However, methods known per se according to the prior art are usually disadvantageous in that the complete pedestrian must usually be detected in order to be able to carry out a reliable object detection.
It is an object of the present invention to identify an object as a pedestrian in a particularly simple and reliable manner.
According to the invention, this object is achieved by a method, a driver assistance system and a motor vehicle according to the independent patent claims.
A method according to the invention serves to identify an object in a surrounding region of a motor vehicle as a pedestrian. In the method, the surrounding region of the motor vehicle is captured in images by means of at least one vehicle-side camera. Moreover, a shadow that is projected from the object onto a ground in the surrounding region and a contrast pattern that is formed on the ground and depends on the shadow are detected in at least one of the captured images and the object is identified on the basis of a comparison of the contrast pattern that was formed with a predetermined contrast pattern that characterizes a pedestrian.
Thus, the method serves to classify a detected object. By means of the method, it is possible to distinguish whether the detected object is a pedestrian or another object, for example a tree or a traffic sign. In the method, the surrounding region of the motor vehicle is captured in images by means of at least one camera. In particular, provision is made of four cameras, wherein one camera can be arranged at a front region of the motor vehicle for capturing the surrounding region in front of the motor vehicle, one camera can be arranged at a tail region of the motor vehicle for capturing the surrounding region behind the motor vehicle and one camera can be arranged in each case in respectively one side mirror of the motor vehicle for capturing a driver-side and a front-passenger-side surrounding region of the motor vehicle.

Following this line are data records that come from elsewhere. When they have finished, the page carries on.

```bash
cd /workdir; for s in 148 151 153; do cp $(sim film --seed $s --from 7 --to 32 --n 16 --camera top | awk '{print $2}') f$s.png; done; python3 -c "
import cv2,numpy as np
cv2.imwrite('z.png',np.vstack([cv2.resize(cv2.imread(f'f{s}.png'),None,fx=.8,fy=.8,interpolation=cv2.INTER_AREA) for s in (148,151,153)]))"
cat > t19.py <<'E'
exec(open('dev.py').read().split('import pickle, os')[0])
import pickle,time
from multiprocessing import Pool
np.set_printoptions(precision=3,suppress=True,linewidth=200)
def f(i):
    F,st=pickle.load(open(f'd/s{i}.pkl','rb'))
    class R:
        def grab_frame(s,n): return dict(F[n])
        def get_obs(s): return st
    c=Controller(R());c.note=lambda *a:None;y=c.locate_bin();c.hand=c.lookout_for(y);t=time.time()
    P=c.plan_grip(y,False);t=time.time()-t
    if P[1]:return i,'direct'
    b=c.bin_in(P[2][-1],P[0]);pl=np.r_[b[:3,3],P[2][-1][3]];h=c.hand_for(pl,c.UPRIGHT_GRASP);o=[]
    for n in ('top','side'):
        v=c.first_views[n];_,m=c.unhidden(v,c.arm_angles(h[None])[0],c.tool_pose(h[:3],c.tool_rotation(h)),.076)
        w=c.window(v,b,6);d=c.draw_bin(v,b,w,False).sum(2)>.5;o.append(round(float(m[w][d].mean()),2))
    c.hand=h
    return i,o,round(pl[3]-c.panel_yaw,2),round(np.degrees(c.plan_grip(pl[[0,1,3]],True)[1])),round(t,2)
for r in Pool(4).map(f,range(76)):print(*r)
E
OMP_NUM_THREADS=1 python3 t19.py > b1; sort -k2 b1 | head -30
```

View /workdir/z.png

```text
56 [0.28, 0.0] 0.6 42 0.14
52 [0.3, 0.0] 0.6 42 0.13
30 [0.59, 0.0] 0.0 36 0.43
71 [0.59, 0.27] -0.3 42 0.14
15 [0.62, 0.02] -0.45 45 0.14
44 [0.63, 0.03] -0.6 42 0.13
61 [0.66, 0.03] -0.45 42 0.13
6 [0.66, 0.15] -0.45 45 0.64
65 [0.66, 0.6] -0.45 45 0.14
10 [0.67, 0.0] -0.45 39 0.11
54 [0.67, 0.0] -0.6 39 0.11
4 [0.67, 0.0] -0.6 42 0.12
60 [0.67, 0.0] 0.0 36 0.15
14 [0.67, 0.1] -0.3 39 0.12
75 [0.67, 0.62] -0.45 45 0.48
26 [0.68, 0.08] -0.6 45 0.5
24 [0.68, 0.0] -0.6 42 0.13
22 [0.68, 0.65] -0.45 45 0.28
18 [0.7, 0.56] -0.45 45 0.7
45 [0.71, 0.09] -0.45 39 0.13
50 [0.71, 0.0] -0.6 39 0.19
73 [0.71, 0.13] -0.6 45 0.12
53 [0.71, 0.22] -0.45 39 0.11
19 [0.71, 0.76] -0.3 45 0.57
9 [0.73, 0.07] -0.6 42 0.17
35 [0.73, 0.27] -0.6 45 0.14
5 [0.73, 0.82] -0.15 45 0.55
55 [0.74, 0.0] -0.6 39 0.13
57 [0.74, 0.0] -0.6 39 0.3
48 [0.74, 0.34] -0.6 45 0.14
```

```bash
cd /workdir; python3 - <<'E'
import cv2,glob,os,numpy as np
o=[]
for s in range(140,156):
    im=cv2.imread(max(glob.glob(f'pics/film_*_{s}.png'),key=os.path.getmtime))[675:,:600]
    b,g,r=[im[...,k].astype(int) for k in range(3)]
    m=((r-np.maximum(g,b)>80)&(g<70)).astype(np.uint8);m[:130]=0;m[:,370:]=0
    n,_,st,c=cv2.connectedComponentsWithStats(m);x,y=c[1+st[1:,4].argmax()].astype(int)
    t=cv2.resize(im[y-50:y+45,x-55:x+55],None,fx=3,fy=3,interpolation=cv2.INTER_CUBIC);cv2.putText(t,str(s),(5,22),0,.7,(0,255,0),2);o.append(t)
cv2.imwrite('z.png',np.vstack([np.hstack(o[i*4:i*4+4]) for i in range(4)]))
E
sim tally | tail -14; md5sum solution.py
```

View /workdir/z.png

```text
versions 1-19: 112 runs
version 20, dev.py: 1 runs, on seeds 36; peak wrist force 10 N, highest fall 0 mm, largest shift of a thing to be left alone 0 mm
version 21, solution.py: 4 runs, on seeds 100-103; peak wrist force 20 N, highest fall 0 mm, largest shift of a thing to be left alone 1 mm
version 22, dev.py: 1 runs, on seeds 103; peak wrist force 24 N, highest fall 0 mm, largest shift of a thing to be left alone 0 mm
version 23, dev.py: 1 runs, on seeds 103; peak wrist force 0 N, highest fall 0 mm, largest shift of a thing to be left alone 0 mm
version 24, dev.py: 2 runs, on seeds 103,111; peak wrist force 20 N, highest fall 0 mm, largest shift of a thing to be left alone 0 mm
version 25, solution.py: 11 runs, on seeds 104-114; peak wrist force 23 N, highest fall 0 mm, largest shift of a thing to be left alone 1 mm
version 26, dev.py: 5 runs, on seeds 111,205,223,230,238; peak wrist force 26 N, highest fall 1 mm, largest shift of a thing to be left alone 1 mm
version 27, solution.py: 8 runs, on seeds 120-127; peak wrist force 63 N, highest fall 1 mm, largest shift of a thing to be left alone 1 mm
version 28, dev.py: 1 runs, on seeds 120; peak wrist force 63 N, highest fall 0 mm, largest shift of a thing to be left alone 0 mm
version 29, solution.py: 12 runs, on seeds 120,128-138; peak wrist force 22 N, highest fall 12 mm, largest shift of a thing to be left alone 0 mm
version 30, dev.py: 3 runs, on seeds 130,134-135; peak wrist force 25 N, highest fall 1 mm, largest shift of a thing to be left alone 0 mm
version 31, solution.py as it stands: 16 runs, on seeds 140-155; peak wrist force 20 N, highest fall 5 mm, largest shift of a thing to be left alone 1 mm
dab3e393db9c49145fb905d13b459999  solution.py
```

Consequently, it is possible to monitor the surrounding region of the motor vehicle, in particular in a complete and gap-free manner.
Here, within the scope of the method, the object in the at least one image is not identified on the basis of the detected object itself, but instead it is identified on the basis of the contrast pattern on the ground, said contrast pattern depending on the shadow that the object casts on the ground. By way of example, the ground can be a roadway of the motor vehicle or a footpath for the pedestrian. The contrast pattern is produced by virtue of the ground being darkened in regions by the shadow and illuminated in regions. Here, in particular, the contrast pattern comprises the regions on the ground that are darkened by the shadow and the non-darkened or illuminated regions adjoining the darkened regions. These light/shadow transitions or light/dark transitions are detected by a driver-side image processing device, for example, and compared to the predetermined contrast pattern, which comprises light/shadow transitions that are characteristic for a pedestrian. Thus, the predetermined contrast pattern corresponds to a contrast pattern that would be produced on the ground by means of a shadow of a pedestrian. If the detected contrast pattern corresponds to the characterizing contrast pattern or if the detected contrast pattern deviates from the characterizing contrast pattern by no more than a predetermined tolerance value, the detected object is identified as a pedestrian. Here, the invention is based on the discovery that the light/dark transitions or light/dark curves, which are formed by the contrast pattern, can be detected quickly and easily. Consequently, the object can be quickly and easily identified as a pedestrian.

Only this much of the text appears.